Gleichzeitig ist der Roman überzeugend konstruiert. Dem Leser ist zwar die grobe Hintergrundgschichte (die auch in den Kurzgeschichten immer hinter den Charakteren zurückstehen musste) bekannt. Die jetzigen Entwicklungen mit all ihren fürchterlichen Konsequenzen entfaltet sich aber nur sehr langsam. Dies geschieht mal in Balladen, mal dadurch, dass Geralt oder Yennifer direkt in einen Konflikt involviert werden. Über den Verlauf des Romans gelingt es Sapkowski dabei, immer mehr Fraktionen und Charaktere miteinander zu balancieren und zu verknüpfen, sodass ein immer dichteres Handlungsnetz besteht. Am Ende kommt es zu einem überraschend spannungsarmen Höhepunkt, der aber gerade wegen der dichten Erzählweise dennoch überzeugen kann.

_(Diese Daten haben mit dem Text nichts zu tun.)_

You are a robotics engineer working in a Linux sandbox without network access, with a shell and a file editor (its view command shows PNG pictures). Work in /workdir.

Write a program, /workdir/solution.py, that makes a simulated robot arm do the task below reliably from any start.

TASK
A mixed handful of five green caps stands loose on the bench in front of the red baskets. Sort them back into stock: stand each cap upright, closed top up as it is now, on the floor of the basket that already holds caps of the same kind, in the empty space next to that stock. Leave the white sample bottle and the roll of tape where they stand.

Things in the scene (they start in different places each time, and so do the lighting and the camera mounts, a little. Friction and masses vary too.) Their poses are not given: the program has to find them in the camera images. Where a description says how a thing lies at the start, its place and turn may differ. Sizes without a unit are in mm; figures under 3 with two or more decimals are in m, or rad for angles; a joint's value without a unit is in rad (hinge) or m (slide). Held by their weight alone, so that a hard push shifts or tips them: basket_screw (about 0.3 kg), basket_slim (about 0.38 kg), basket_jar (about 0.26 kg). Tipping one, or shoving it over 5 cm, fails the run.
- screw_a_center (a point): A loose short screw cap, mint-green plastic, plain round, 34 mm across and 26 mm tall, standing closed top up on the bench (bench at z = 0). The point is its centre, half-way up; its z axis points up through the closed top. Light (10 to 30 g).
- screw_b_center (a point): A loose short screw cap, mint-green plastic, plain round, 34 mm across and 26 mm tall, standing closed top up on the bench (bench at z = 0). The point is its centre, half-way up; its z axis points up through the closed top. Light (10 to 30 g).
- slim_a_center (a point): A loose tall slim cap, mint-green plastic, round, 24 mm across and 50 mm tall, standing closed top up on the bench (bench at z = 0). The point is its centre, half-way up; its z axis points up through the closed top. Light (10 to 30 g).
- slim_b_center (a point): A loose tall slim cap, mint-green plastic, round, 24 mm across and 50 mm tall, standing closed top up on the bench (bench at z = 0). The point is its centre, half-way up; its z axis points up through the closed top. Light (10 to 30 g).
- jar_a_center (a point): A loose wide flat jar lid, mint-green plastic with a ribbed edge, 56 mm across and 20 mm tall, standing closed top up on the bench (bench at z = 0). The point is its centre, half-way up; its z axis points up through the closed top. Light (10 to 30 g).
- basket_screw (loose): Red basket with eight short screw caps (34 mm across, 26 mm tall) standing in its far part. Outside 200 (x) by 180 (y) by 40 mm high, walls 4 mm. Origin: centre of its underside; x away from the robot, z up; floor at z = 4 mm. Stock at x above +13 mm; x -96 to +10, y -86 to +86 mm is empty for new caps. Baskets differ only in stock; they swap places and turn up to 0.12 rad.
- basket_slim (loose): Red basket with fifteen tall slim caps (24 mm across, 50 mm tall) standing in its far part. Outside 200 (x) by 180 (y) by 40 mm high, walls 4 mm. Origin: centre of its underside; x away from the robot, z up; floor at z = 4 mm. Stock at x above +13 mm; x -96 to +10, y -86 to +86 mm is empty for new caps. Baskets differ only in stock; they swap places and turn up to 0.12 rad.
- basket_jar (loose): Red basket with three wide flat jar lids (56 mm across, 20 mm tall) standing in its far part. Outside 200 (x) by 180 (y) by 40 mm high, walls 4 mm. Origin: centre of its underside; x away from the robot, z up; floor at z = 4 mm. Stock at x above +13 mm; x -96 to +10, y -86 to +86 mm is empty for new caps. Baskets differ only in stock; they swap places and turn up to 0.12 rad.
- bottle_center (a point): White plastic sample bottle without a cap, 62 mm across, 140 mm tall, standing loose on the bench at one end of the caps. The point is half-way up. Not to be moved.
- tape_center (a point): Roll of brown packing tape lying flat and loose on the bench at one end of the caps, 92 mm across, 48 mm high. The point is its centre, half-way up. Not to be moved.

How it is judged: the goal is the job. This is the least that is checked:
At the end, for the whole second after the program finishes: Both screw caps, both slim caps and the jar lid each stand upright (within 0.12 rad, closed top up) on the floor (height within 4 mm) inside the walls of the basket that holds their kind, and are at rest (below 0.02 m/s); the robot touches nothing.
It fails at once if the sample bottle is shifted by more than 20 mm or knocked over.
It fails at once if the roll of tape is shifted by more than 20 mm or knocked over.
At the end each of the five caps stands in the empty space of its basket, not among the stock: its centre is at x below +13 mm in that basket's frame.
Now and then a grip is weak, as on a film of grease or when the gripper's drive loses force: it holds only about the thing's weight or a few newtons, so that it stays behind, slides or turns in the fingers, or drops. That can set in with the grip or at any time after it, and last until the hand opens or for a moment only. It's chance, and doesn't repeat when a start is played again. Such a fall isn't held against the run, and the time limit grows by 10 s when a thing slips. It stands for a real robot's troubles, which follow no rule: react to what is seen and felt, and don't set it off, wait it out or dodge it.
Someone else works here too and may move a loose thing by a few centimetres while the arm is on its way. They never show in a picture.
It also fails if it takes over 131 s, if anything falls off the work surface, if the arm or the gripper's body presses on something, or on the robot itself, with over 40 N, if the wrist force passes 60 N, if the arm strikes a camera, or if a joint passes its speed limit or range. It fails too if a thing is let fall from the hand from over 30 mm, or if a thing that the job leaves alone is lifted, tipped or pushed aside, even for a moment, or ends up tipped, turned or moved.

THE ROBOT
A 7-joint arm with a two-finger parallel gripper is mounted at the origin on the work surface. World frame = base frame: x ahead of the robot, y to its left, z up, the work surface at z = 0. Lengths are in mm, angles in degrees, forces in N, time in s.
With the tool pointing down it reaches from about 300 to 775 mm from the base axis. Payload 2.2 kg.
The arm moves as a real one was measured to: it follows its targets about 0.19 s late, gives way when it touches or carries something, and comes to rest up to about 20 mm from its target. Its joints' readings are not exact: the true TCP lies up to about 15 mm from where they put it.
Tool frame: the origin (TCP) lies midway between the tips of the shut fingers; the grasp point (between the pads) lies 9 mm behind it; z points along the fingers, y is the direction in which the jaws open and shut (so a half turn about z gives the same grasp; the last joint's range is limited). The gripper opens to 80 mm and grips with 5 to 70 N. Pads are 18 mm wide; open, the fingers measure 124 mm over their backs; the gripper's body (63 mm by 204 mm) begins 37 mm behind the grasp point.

Auf der anderen Seite erlebt der Leser in vielen intensiven Szenen direkt mit, wie Nifgaard auch ohne offenen Krieg, Leid über die Welt bringen kann. Eine der stärksten und eindringlichsten Szenen ist der Angriff einer Gruppe Elfen auf einen Transportkonvoi. Die Aktion ist an Sinnlosigkeit nicht zu überbieten – weil beide Seiten mit gezinkten Karten spielen, und verdeutlicht wie alle Nicht-Menschen in dem erbarmungslosen Konflikt zwischen den menschlichen Königreichen in moralische Zwickmühlen geraten und in ihrer Existenz bedroht sind. Das Leid der langsam untergehenden nicht-menschlichen Völker und die Skrupellosigkeit menschlicher Egos, die wiederum Leid über Menschen bringen, sind hier sehr gut dargestellt. Gleichzeitig werden Geralts (und später Yennifers) Moralprinzipien aus den Augen Ciris dauernd hinterfragt, was der Handlung ebenfalls sehr gut tut.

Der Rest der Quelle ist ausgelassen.